Final Answer: [summary paragraph]
This explicit thought-action-observation loop keeps the model grounded. Each action produces a real observation that becomes the next input.
Building the Agent Framework
Tool Definition
Tools are functions the agent can call. Define them with clear descriptions — these become the LLM's API documentation:
# agent/tools.py
import subprocess
import json
import requests
from typing import Any
class Tool:
def __init__(self, name: str, description: str, func, parameters: dict):
self.name = name
self.description = description
self.func = func
self.parameters = parameters
def run(self, **kwargs) -> str:
try:
result = self.func(**kwargs)
if isinstance(result, (dict, list)):
return json.dumps(result, indent=2)
return str(result)
except Exception as e:
return f"ERROR: {type(e).__name__}: {e}"
def to_claude_format(self) -> dict:
return {
"name": self.name,
"description": self.description,
"input_schema": {
"type": "object",
"properties": self.parameters,
"required": list(self.parameters.keys())
}
}
def _read_file(path: str) -> str:
with open(path, "r", encoding="utf-8", errors="replace") as f:
return f.read()[:8000]
def _write_file(path: str, content: str) -> str:
with open(path, "w", encoding="utf-8") as f:
f.write(content)
return f"Written {len(content)} bytes to {path}"
def _http_get(url: str) -> str:
resp = requests.get(url, timeout=15)
return f"Status: {resp.status_code}\n{resp.text[:4000]}"

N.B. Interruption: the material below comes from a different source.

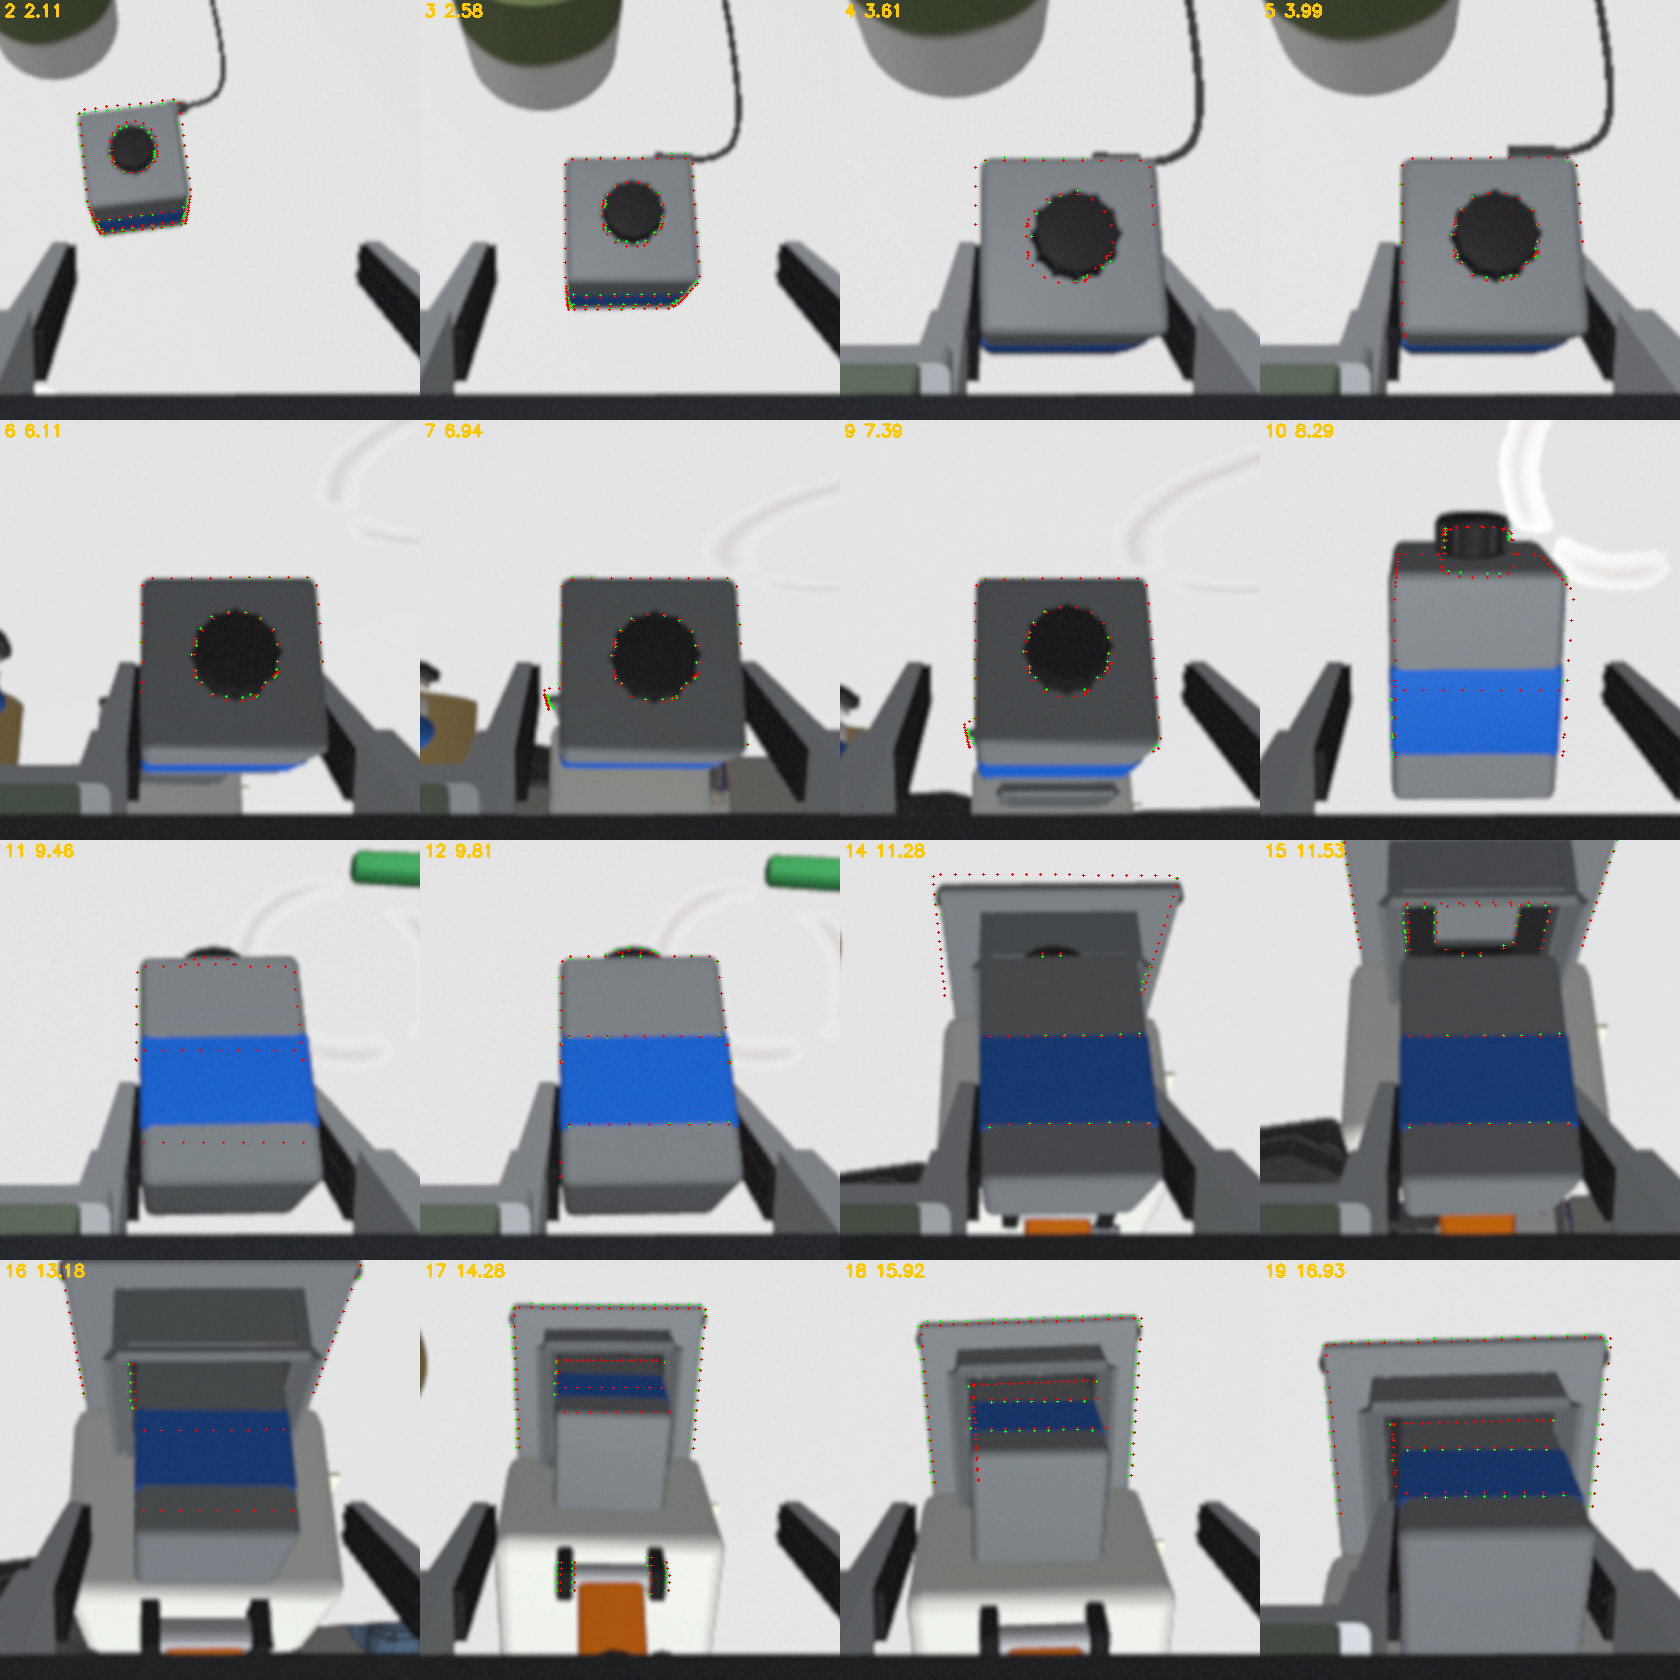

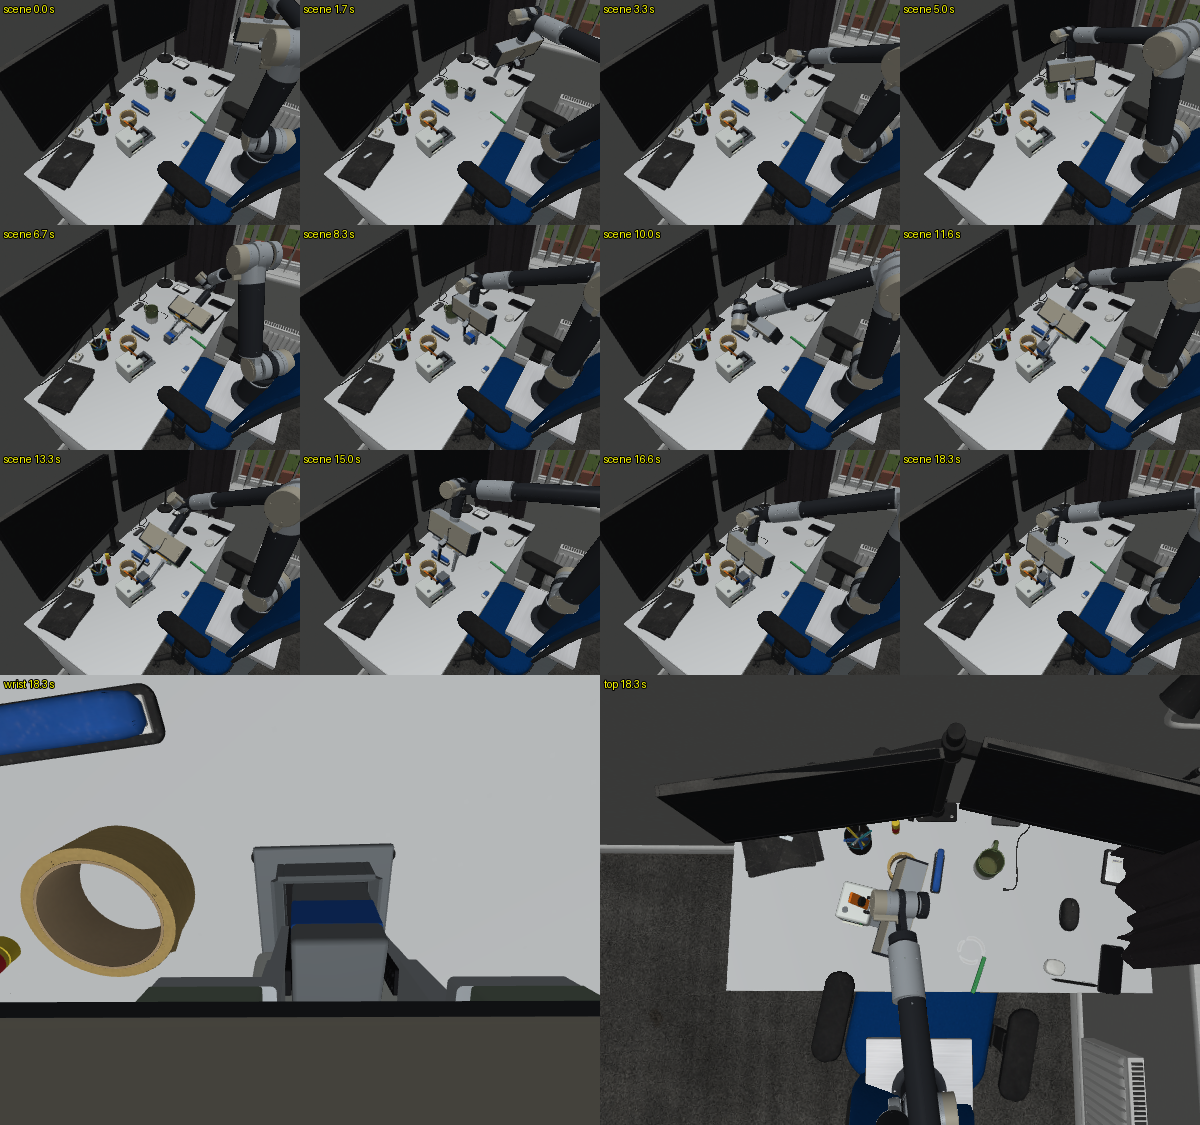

def _run_script(script_path: str, args: list) -> str:
"""Run a pre-approved script by path (not arbitrary shell commands)."""
result = subprocess.run(
["python3", script_path] + args,
capture_output=True, text=True, timeout=30
)
return (result.stdout + result.stderr)[:4000]
STANDARD_TOOLS = [
Tool(
name="read_file",
description="Read the contents of a file.",
func=_read_file,
parameters={
"path": {"type": "string", "description": "File path to read"}
}
),
Tool(
name="write_file",
description="Write content to a file, overwriting if it exists.",
func=_write_file,
parameters={
"path": {"type": "string", "description": "File path to write"},
"content": {"type": "string", "description": "Content to write"}
}
),
Tool(
name="http_get",
description="Make an HTTP GET request and return the response.",
func=_http_get,
parameters={
"url": {"type": "string", "description": "URL to fetch"}
}
),
]
The Agent Loop
# agent/agent.py
import anthropic
from .tools import Tool, STANDARD_TOOLS
class Agent:
def __init__(
self,
tools: list[Tool] = None,
system: str = None,
model: str = "claude-sonnet-4-6",
max_steps: int = 25,
verbose: bool = True
):
self.client = anthropic.Anthropic()
self.tools = tools or STANDARD_TOOLS
self.model = model
self.max_steps = max_steps
self.verbose = verbose
self.tool_map = {t.name: t for t in self.tools}
self.system = system or """You are an autonomous agent that completes tasks by using tools.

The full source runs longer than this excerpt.